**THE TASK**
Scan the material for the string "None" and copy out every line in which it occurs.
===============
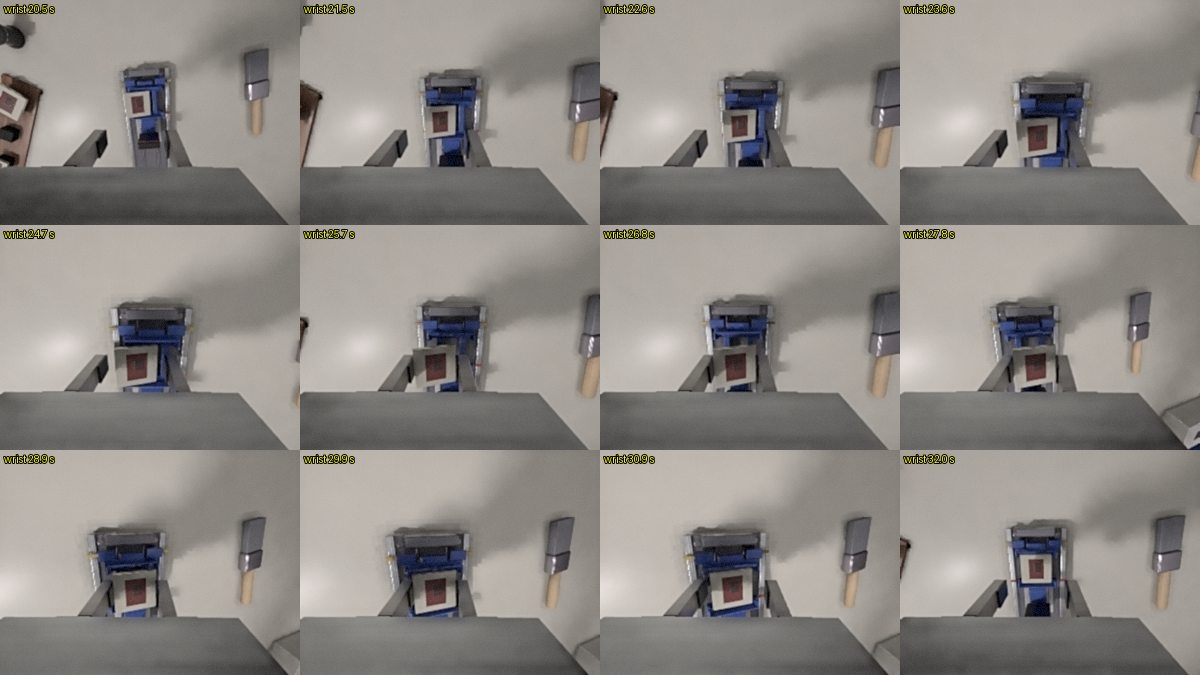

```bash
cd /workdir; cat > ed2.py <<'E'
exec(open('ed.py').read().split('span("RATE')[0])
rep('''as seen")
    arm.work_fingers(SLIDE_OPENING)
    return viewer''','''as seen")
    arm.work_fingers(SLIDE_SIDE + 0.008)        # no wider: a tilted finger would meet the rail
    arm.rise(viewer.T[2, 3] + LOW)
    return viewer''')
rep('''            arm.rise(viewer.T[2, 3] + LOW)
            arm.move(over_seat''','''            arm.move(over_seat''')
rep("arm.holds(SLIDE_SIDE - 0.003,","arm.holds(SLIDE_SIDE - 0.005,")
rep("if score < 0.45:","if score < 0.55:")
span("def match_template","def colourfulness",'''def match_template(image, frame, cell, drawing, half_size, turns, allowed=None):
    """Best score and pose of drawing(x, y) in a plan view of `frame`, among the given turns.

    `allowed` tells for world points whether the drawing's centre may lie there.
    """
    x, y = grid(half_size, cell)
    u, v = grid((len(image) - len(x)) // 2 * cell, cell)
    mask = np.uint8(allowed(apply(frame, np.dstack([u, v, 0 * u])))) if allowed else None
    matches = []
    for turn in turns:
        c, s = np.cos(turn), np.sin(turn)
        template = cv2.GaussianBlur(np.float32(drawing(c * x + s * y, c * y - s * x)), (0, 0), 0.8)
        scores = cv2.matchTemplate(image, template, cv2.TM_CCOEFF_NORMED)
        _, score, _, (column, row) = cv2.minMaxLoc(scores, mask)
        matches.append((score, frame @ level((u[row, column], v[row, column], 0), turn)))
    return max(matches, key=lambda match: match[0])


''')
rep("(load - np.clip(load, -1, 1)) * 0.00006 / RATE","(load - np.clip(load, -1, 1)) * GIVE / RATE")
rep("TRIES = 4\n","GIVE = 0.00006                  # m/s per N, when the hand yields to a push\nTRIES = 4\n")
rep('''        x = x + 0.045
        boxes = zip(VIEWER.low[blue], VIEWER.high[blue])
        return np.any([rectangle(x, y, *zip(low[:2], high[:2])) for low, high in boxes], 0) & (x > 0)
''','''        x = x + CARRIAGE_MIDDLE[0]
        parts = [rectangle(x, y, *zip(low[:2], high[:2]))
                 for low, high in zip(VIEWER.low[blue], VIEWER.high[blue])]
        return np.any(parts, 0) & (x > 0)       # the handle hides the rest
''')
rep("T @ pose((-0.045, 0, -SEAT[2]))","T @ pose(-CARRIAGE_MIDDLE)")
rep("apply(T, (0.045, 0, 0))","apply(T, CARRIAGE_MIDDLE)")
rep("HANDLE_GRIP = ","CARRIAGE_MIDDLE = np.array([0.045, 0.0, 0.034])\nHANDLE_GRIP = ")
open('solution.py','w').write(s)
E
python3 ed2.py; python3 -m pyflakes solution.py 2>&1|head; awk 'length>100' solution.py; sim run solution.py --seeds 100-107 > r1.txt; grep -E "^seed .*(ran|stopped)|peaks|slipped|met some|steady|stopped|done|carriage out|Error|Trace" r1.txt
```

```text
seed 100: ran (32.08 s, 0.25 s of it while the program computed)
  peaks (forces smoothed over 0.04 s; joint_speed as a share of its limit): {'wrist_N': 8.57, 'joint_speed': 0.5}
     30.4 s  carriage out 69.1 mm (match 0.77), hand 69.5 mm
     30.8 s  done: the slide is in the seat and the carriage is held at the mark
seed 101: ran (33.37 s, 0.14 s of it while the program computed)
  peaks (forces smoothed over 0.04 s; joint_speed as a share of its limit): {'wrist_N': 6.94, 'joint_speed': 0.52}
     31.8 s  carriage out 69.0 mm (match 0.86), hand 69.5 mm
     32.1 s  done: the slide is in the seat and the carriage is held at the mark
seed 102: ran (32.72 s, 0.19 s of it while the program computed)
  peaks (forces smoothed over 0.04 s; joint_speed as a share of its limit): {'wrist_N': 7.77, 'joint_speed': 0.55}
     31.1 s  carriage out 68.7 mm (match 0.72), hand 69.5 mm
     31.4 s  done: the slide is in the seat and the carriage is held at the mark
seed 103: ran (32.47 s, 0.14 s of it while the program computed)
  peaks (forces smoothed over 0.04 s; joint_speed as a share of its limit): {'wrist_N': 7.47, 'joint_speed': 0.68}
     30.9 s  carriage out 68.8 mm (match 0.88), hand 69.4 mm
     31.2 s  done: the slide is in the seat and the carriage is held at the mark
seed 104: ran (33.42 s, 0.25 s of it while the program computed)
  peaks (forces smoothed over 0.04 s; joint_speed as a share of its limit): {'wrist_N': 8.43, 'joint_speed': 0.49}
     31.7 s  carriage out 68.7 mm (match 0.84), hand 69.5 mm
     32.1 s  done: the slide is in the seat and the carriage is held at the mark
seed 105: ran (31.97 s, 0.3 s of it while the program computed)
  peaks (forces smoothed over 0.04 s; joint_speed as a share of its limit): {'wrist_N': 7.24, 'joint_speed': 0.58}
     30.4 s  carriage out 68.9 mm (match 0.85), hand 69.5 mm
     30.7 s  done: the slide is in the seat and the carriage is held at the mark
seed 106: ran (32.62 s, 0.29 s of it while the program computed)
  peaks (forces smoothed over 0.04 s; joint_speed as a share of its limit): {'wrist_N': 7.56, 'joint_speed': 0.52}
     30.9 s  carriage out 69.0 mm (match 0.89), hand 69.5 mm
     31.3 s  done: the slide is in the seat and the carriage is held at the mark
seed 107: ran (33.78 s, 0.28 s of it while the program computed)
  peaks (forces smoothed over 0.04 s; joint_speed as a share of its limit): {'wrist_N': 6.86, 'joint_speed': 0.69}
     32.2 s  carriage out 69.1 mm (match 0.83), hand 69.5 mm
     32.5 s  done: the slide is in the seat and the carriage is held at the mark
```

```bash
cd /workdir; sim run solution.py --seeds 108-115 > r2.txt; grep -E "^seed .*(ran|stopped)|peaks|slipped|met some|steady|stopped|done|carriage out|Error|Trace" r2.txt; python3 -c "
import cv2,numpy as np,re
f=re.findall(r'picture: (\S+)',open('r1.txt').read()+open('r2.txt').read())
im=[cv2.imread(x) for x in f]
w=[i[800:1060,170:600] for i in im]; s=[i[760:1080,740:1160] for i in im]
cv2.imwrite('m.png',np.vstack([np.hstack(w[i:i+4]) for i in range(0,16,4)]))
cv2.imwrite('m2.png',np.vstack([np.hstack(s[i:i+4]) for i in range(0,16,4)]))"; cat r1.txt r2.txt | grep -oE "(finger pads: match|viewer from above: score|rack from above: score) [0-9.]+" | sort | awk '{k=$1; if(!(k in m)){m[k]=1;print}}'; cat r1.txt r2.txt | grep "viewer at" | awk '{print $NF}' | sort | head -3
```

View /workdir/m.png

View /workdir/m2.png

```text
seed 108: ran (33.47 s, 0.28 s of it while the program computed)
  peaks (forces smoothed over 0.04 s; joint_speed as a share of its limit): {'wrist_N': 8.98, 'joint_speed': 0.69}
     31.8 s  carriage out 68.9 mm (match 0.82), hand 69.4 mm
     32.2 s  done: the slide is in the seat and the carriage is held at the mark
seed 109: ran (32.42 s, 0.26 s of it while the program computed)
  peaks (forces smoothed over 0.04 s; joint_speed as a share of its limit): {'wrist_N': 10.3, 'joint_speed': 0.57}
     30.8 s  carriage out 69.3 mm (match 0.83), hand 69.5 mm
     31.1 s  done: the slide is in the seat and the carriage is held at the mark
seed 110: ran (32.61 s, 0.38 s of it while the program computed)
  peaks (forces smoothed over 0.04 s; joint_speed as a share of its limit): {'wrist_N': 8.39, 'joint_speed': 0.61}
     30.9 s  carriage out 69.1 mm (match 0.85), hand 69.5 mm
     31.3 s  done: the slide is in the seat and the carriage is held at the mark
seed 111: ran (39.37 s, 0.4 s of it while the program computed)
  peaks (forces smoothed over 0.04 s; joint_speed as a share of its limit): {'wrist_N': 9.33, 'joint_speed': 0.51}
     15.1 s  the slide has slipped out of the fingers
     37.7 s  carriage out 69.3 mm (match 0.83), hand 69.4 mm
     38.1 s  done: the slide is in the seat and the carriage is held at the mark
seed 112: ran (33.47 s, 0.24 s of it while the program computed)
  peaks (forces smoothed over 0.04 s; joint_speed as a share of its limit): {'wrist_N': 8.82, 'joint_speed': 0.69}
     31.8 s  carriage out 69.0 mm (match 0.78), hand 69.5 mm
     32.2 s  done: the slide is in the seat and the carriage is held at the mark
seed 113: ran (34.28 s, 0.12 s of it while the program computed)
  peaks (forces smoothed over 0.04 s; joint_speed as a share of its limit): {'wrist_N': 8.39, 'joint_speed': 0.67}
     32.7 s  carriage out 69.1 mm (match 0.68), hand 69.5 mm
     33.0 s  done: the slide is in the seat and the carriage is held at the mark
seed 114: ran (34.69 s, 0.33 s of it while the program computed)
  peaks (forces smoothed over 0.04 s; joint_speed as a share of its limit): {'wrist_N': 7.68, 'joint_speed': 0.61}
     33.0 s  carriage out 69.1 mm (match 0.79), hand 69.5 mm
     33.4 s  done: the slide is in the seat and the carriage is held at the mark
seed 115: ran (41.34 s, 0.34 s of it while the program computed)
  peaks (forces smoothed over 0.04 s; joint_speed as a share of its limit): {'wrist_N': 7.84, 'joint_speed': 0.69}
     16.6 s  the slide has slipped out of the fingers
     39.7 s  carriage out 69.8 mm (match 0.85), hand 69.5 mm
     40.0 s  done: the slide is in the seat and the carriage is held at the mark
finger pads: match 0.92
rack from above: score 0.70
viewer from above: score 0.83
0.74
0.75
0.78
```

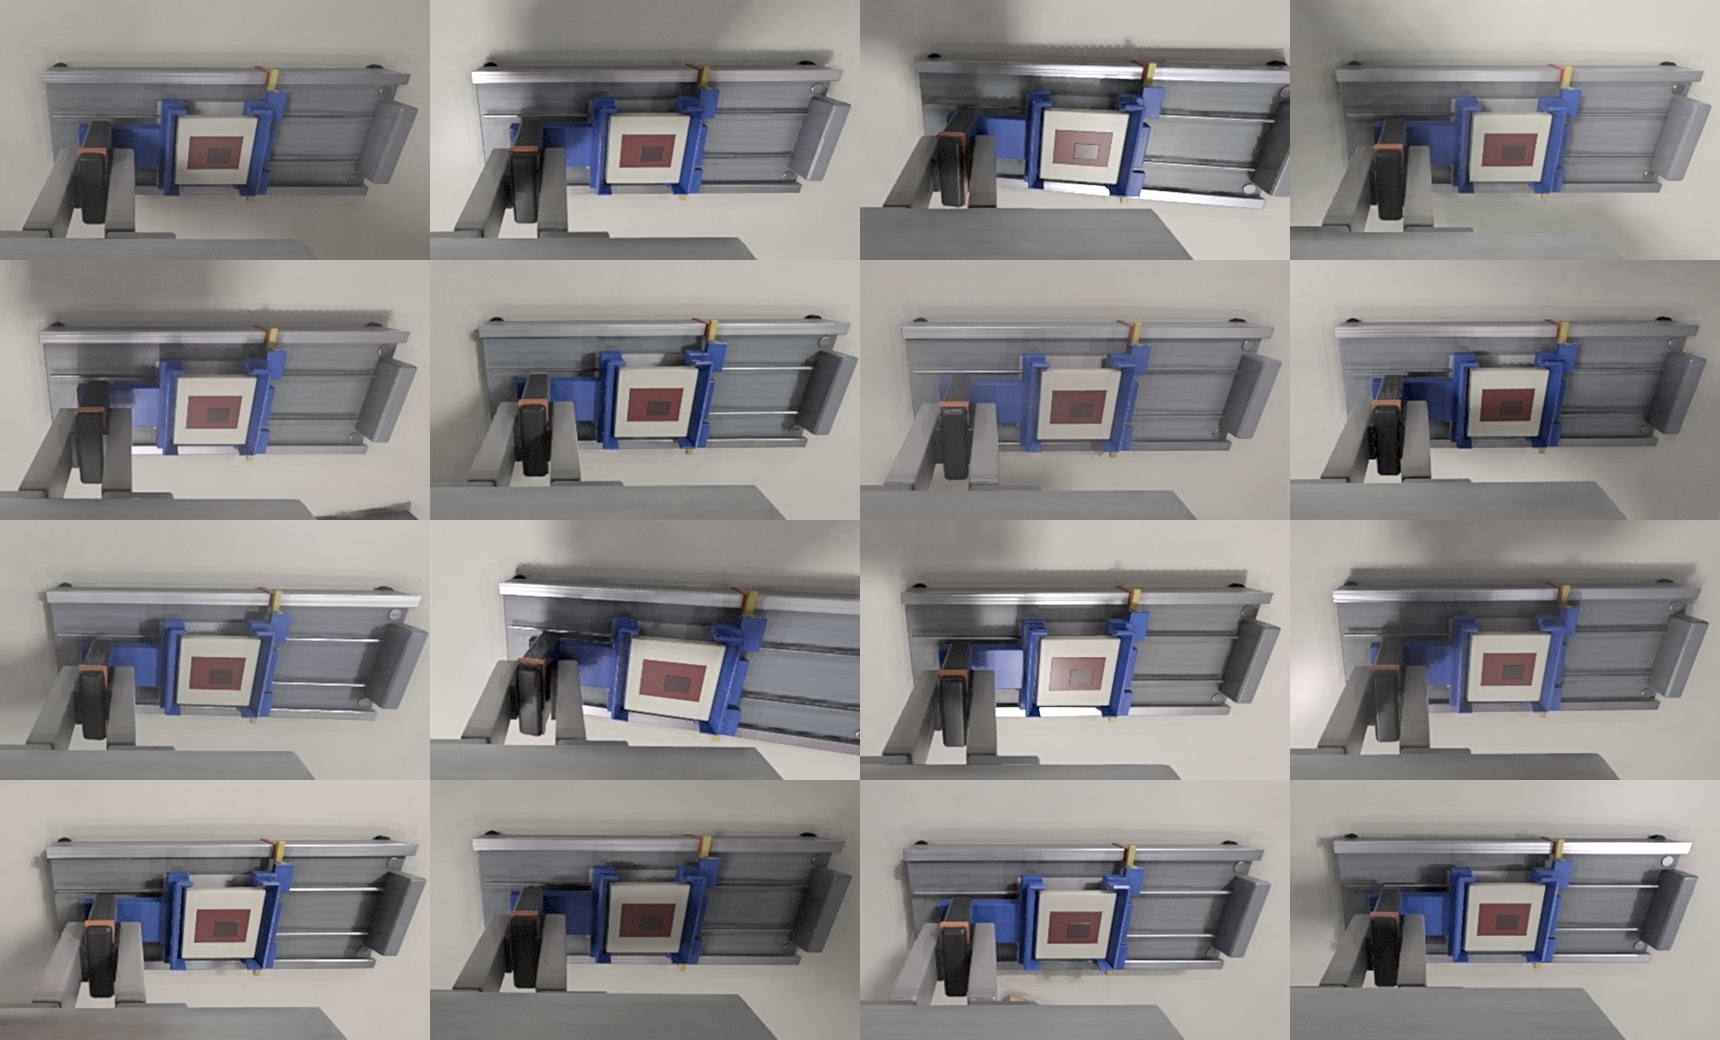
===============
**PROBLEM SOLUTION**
span("def match_template","def colourfulness",'''def match_template(image, frame, cell, drawing, half_size, turns, allowed=None):
    mask = np.uint8(allowed(apply(frame, np.dstack([u, v, 0 * u])))) if allowed else None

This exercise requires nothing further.